Усач с недоумением уставился на церковнослужителя.

— Вы хотите лично побеседовать с актрисой? — спросил изумленный служитель синема, — а разве ваш сан не возбраняет…

— Наш сан богоугодных намерений не возбраняет, — оборвал усача фельетонист. — Где она?

— Приди вы чуть-чуть пораньше, застали бы ее здесь, а теперь вам придется ехать за город, в гостиницу «Парадиз», в Сестрорецком курорте. Впрочем, есть шанс застать нашу звезду в столице. Возможно, она приняла приглашение на ужин от своего поклонника.

— Кто такой?

— Человек вполне достойный, и самое главное — наш, православный. Известный писатель и журналист Гаврила Мурин.

Флиртовцы с минуту смотрели на усача, затем встретились взглядами.

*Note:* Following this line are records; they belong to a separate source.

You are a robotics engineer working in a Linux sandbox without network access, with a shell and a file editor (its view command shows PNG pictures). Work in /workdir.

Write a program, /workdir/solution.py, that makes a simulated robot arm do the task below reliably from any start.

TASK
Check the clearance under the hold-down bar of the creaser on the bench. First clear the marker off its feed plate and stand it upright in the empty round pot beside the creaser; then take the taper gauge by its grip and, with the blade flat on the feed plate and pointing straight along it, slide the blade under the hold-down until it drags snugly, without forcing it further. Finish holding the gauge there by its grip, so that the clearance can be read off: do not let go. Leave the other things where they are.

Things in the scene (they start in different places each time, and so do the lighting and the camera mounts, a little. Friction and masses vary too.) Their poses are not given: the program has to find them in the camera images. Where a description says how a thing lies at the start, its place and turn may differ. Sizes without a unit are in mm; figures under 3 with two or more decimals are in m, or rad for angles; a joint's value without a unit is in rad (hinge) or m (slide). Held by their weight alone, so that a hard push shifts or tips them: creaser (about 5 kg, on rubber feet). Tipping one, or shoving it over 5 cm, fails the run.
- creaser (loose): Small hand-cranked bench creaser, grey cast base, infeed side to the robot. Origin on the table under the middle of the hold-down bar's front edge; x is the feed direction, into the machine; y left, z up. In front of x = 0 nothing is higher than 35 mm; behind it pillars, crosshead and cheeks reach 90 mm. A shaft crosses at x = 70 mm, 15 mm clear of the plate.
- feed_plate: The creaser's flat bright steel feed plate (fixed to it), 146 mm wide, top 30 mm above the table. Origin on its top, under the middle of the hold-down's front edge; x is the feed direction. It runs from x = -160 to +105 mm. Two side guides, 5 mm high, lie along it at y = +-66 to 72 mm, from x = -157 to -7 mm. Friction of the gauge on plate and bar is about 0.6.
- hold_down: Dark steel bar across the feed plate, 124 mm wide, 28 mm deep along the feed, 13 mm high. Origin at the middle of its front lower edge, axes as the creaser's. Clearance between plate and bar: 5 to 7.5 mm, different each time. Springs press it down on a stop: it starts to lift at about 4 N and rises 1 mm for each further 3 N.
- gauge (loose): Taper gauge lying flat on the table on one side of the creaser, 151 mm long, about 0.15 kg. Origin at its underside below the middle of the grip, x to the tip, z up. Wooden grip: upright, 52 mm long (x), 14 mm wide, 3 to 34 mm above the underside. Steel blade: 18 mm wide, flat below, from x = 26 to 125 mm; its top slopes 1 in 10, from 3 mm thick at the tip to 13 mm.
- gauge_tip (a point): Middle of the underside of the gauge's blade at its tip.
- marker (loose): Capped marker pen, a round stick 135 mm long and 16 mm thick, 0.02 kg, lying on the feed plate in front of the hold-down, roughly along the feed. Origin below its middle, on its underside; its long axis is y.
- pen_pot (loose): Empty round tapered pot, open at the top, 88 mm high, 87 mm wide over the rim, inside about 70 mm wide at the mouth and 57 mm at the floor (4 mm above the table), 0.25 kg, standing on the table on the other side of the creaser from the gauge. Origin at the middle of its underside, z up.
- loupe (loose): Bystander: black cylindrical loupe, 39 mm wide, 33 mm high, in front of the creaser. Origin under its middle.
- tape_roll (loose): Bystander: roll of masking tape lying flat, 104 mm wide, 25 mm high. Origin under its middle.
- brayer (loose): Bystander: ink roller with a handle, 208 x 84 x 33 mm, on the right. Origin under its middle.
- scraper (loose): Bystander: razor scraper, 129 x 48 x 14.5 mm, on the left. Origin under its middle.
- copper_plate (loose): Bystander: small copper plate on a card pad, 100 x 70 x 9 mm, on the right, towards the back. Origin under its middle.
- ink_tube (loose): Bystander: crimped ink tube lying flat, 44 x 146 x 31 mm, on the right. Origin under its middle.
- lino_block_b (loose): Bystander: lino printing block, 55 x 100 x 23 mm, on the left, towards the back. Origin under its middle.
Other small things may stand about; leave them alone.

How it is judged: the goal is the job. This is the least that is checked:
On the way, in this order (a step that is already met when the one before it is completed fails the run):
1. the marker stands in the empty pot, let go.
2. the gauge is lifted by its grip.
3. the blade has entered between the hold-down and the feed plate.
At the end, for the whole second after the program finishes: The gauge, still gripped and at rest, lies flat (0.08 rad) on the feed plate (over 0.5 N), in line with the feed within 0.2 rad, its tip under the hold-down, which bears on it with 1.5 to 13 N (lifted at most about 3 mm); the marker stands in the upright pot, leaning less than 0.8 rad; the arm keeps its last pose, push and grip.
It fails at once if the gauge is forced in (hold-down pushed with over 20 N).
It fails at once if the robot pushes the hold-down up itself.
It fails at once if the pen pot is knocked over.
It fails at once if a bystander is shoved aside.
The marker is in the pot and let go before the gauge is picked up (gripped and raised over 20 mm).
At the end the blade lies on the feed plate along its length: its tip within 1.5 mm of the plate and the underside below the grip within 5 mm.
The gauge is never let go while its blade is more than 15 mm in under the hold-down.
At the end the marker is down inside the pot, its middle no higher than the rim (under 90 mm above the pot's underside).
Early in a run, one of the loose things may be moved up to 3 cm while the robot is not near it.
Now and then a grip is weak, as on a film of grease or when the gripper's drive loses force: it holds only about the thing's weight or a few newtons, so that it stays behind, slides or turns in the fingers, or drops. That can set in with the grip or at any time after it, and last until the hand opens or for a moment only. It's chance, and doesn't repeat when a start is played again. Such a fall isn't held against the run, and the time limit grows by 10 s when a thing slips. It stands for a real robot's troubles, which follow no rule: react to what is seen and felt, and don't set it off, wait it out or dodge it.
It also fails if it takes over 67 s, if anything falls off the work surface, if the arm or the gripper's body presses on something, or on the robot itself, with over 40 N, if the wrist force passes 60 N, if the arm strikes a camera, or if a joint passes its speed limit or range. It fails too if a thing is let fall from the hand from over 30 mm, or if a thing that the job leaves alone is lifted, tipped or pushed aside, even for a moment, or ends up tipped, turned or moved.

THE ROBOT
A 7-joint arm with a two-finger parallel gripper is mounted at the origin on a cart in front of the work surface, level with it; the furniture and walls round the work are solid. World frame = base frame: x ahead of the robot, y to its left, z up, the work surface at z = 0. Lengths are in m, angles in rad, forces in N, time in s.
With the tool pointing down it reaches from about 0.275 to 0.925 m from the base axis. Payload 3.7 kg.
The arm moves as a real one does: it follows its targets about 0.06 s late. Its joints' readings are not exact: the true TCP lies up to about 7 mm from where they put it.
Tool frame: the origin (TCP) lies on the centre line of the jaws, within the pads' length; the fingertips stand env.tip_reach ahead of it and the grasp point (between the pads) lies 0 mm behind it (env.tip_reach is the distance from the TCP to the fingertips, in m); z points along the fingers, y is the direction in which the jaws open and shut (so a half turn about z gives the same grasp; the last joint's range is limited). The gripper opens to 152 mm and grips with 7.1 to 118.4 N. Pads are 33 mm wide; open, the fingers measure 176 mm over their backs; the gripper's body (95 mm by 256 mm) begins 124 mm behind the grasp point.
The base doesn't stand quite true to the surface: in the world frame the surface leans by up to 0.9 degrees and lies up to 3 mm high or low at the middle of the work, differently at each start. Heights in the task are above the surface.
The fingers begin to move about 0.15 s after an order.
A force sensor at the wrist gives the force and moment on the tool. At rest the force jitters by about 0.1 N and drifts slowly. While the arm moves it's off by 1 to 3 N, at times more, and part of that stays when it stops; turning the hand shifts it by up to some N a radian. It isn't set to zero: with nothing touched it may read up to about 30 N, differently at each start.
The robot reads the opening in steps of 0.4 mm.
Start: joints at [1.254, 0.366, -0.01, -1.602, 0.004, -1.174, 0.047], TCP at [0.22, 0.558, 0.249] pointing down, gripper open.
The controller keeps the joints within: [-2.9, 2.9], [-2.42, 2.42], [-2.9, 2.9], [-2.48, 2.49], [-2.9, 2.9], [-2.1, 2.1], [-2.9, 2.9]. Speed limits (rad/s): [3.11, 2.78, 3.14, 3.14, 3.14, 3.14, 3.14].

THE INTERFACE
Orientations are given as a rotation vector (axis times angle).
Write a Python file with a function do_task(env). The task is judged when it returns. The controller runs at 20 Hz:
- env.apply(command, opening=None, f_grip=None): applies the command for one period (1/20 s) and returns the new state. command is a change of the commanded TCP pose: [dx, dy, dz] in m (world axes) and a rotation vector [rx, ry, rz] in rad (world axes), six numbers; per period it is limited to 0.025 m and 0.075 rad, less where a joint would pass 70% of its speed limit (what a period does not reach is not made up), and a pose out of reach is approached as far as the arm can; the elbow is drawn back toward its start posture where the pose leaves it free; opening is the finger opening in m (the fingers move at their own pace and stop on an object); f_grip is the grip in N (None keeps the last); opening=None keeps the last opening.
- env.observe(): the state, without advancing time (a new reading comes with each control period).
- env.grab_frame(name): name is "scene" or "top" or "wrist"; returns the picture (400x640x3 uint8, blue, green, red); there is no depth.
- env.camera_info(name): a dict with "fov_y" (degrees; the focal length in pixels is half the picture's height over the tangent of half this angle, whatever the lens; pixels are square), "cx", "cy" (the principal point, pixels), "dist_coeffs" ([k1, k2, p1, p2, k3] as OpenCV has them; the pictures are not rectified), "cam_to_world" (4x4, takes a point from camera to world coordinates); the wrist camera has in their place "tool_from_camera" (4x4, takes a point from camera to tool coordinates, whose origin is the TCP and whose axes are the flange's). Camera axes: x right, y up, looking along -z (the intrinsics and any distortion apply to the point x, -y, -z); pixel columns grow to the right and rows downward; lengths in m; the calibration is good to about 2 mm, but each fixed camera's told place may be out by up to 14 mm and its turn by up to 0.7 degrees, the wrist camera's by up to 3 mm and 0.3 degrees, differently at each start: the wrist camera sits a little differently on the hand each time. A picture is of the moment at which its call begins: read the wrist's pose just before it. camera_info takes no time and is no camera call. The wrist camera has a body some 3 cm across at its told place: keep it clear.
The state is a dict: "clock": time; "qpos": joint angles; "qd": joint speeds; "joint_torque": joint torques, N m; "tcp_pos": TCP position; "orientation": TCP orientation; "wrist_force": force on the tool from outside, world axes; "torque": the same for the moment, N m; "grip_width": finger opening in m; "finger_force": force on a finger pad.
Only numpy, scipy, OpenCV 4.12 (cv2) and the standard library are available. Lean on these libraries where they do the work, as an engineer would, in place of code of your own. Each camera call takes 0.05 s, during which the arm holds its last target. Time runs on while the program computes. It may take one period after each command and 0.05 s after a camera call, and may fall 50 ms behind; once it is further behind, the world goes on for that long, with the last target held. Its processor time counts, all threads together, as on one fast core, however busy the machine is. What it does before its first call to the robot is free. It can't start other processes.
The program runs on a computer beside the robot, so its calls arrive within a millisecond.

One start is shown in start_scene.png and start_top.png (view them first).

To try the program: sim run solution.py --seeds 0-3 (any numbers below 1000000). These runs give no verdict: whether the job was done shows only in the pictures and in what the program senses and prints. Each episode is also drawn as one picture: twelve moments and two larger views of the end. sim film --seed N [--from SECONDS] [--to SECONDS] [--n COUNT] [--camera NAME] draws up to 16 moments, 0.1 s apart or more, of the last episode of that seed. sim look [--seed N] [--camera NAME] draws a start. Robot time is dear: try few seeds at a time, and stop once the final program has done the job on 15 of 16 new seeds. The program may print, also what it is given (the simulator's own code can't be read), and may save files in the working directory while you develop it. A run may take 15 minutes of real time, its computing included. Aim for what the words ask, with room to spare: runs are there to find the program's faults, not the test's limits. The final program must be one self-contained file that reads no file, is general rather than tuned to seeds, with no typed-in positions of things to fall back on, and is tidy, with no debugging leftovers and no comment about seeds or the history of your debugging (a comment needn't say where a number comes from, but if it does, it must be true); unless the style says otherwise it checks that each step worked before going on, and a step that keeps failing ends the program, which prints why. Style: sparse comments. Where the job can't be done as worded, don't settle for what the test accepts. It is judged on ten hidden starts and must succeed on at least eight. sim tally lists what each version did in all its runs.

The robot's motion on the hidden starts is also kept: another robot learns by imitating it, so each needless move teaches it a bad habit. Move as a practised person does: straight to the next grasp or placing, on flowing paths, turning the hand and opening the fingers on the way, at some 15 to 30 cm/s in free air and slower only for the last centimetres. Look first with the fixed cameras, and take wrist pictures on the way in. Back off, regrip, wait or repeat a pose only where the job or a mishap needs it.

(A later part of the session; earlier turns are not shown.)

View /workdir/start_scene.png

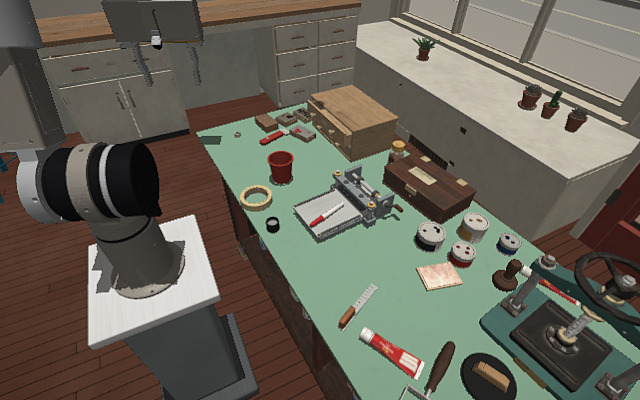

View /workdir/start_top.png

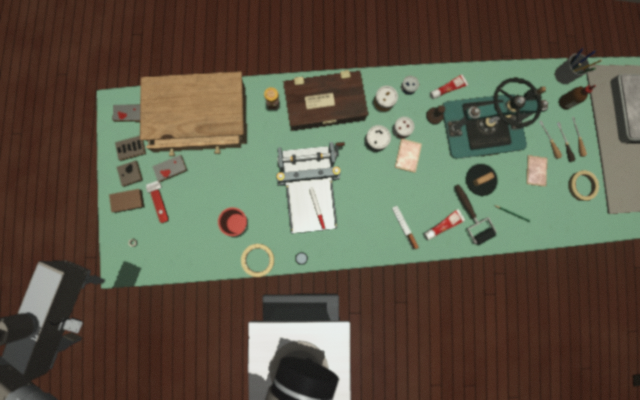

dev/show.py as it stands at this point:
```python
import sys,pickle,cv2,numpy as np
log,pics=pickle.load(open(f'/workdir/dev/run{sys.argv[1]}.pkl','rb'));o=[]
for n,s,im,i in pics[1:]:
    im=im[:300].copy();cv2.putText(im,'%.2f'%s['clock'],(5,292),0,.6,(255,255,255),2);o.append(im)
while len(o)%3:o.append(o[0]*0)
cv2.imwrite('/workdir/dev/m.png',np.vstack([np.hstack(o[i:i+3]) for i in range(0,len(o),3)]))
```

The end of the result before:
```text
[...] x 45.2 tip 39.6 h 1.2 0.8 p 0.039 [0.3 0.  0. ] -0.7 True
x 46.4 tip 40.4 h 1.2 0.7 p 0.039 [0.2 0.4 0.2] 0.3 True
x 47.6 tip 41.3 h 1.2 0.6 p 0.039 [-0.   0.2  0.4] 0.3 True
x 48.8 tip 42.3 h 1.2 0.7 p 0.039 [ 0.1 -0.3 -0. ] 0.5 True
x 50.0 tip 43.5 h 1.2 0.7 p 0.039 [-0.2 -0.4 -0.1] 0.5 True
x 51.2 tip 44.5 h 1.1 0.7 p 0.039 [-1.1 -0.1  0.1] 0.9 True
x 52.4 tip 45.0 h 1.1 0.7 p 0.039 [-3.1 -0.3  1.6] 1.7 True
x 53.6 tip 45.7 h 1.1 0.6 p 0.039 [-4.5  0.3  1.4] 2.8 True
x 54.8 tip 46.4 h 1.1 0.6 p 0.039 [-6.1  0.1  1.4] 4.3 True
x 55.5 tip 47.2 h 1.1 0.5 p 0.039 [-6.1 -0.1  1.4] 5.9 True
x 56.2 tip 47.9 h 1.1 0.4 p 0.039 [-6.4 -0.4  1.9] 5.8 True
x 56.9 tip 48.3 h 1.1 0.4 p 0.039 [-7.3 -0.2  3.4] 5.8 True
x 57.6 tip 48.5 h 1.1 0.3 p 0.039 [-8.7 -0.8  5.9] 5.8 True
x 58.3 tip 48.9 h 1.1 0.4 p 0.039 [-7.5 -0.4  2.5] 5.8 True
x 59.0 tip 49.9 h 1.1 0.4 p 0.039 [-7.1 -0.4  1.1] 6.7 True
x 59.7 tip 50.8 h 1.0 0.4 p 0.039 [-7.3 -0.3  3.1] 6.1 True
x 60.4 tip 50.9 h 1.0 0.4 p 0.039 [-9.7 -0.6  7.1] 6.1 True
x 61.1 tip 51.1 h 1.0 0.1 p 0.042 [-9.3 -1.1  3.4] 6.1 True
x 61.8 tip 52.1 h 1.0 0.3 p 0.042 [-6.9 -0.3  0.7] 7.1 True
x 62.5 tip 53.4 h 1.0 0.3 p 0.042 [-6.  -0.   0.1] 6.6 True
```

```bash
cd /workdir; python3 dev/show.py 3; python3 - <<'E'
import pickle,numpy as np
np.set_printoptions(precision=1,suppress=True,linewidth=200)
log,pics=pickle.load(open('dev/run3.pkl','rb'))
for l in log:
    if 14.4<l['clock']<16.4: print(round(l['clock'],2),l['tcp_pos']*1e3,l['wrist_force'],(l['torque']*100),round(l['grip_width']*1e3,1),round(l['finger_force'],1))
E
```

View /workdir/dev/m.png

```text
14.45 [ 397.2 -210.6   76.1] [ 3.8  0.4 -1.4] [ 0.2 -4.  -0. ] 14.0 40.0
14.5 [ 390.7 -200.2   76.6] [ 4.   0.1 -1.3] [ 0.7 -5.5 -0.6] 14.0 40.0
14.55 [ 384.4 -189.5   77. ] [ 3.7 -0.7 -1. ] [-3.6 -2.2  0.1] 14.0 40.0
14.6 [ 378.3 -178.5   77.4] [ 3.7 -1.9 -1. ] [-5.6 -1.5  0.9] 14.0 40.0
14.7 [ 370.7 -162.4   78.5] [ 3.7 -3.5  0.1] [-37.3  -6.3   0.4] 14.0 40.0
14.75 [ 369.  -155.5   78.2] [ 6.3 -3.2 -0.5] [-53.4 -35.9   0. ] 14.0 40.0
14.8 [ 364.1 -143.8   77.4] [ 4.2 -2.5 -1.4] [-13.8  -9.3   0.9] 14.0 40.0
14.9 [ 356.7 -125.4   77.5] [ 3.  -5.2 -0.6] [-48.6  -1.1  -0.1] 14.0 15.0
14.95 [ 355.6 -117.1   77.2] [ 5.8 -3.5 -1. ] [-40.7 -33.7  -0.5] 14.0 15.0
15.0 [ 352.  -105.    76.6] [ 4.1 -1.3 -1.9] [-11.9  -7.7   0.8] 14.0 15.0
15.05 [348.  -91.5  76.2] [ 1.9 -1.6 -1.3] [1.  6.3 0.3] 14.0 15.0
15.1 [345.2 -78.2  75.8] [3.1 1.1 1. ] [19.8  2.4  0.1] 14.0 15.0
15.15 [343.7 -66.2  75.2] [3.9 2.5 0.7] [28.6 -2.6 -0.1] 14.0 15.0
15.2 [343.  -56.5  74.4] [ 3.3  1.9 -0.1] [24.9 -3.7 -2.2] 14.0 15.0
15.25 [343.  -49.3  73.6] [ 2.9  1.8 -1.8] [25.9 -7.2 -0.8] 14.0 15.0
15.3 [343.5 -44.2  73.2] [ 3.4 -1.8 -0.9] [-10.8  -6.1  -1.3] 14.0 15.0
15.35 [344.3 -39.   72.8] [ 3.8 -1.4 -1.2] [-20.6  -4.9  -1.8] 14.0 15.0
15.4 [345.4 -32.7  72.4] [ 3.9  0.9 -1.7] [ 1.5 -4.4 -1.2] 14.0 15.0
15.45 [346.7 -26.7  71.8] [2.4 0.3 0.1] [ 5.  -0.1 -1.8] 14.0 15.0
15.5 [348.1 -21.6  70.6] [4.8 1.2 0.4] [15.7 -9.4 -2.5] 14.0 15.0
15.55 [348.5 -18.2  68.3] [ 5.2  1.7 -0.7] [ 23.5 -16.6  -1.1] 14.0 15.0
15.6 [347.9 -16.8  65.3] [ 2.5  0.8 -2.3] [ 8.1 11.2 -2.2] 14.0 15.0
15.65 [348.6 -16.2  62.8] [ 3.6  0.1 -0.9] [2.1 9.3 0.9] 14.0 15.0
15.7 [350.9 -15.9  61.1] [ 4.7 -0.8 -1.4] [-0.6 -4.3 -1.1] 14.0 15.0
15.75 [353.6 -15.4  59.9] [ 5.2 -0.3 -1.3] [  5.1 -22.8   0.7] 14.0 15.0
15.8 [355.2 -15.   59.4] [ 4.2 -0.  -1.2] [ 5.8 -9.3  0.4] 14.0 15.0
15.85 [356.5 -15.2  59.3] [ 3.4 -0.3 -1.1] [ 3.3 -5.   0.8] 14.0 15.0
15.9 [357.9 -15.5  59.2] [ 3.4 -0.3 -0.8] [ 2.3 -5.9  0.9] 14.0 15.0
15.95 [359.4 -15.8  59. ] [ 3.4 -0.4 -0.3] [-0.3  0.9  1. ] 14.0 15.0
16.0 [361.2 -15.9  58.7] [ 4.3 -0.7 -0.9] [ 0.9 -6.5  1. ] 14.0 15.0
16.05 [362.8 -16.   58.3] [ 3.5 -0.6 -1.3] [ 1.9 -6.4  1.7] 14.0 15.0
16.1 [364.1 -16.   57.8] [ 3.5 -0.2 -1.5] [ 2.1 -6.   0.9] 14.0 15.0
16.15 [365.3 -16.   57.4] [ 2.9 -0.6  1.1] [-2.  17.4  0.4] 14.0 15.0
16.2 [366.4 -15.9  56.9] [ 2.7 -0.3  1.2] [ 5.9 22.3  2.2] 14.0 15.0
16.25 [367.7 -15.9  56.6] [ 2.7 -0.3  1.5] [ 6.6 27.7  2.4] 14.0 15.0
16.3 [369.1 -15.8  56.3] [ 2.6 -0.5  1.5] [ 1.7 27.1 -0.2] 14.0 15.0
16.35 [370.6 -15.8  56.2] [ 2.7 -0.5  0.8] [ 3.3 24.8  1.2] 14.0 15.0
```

— Православный Синод не допустит надругательства над святынями, — грозно возвестил Фалалей, перекрестил отшатнувшегося в недоумении усача, развернулся на сто восемьдесят градусов и рванул из ателье Дранкова.

Самсон не отставал от него ни на шаг.

Хотя в сараеобразном ателье и было прохладно, но все же значительно теплее, чем за его пределами: во всяком случае, не летел метельный снег, спирающий дыханье в зобу. Журналисты, поперхнувшись ледяным воздухом, плотно сомкнули рты и бросились под ближайшую арку. Найдя место, где не слишком дуло, они остановились.

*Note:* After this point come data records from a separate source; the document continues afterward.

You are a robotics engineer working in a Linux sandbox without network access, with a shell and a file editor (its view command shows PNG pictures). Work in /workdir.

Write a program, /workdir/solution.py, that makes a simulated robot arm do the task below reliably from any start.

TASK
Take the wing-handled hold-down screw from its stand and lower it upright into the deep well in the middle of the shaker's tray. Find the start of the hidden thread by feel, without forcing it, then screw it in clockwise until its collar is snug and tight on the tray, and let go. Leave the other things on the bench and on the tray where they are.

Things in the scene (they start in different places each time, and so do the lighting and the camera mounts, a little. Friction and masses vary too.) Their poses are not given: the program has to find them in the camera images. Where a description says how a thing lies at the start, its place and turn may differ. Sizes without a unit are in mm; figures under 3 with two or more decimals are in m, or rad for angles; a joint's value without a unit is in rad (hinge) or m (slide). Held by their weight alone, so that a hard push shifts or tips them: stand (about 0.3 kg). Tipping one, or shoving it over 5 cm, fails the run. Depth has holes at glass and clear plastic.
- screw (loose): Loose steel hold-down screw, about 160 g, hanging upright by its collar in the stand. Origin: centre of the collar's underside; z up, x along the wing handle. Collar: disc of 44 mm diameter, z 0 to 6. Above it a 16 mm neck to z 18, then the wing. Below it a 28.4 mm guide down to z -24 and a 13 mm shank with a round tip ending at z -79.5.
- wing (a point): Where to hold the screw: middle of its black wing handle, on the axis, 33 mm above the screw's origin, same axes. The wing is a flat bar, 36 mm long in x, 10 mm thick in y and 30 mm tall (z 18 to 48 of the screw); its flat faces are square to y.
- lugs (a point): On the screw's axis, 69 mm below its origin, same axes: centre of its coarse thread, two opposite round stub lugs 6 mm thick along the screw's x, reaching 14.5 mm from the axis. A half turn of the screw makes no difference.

— Я его убью! — воскликнул с жаром Фалалей, потрясая жертвенной кружкой. — Я давно уже заметил, что он чинит мне препятствия! Вот тебе, Самсоша, еще один яркий пример. Ему было сказано — заниматься спортивным чемпионатом, а он где шныряет? Знает, собака, что я о конкурсе красавиц должен писать, и умыкнул Жозефинку. Вот ответь мне — зачем ему она?

— Ну, может, у них интимные отношения, — нерешительно предположил Самсон, дождавшись, когда отойдет прохожий, возжаждавший опустить в кружку денежку.

— Что? У этого крокодила Мурыча — да с такой красавицей? Со звездой синема? Рылом не вышел твой Мурыч. Нет, это он из вредности и из зависти ставит мне палки в колеса. Сам понимаешь — если моя статья будет без Жозефинки, то гвоздем номера станет его писанина о силачах!

— Вряд ли он дошел до такого злобного умысла.

Фалалей дернулся, напугав до полусмерти бабу в платке, сунувшуюся к нему с копеечкой. Наскоро благословив православную, лже-священнослужитель обрушился на воспитанника.

— Вряд ли! Вряд ли! — шипел Фалалей. — Здесь интуиция должна срабатывать! Говорил же мне Коля Соколов, не было сегодня у него в зале Мурыча, да и дядя Пуд ничего о Мурыче не сказывал. Аналитически осмыслить эти факты можешь? Получается, он весь день за Жозефинкой таскался. Голову даю на отсечение, уже успел напоить ее и небось заманил в свою постель.

— Да ты что! — воскликнул пораженный Самсон. — Он же не эротоман!

— Что ты понимаешь, сопляк? Мы все эротоманы! Или можем ими стать, только бы брату-борзописцу свинью подложить! А ты как думал? Здесь ангелов нет, только шваль болотная.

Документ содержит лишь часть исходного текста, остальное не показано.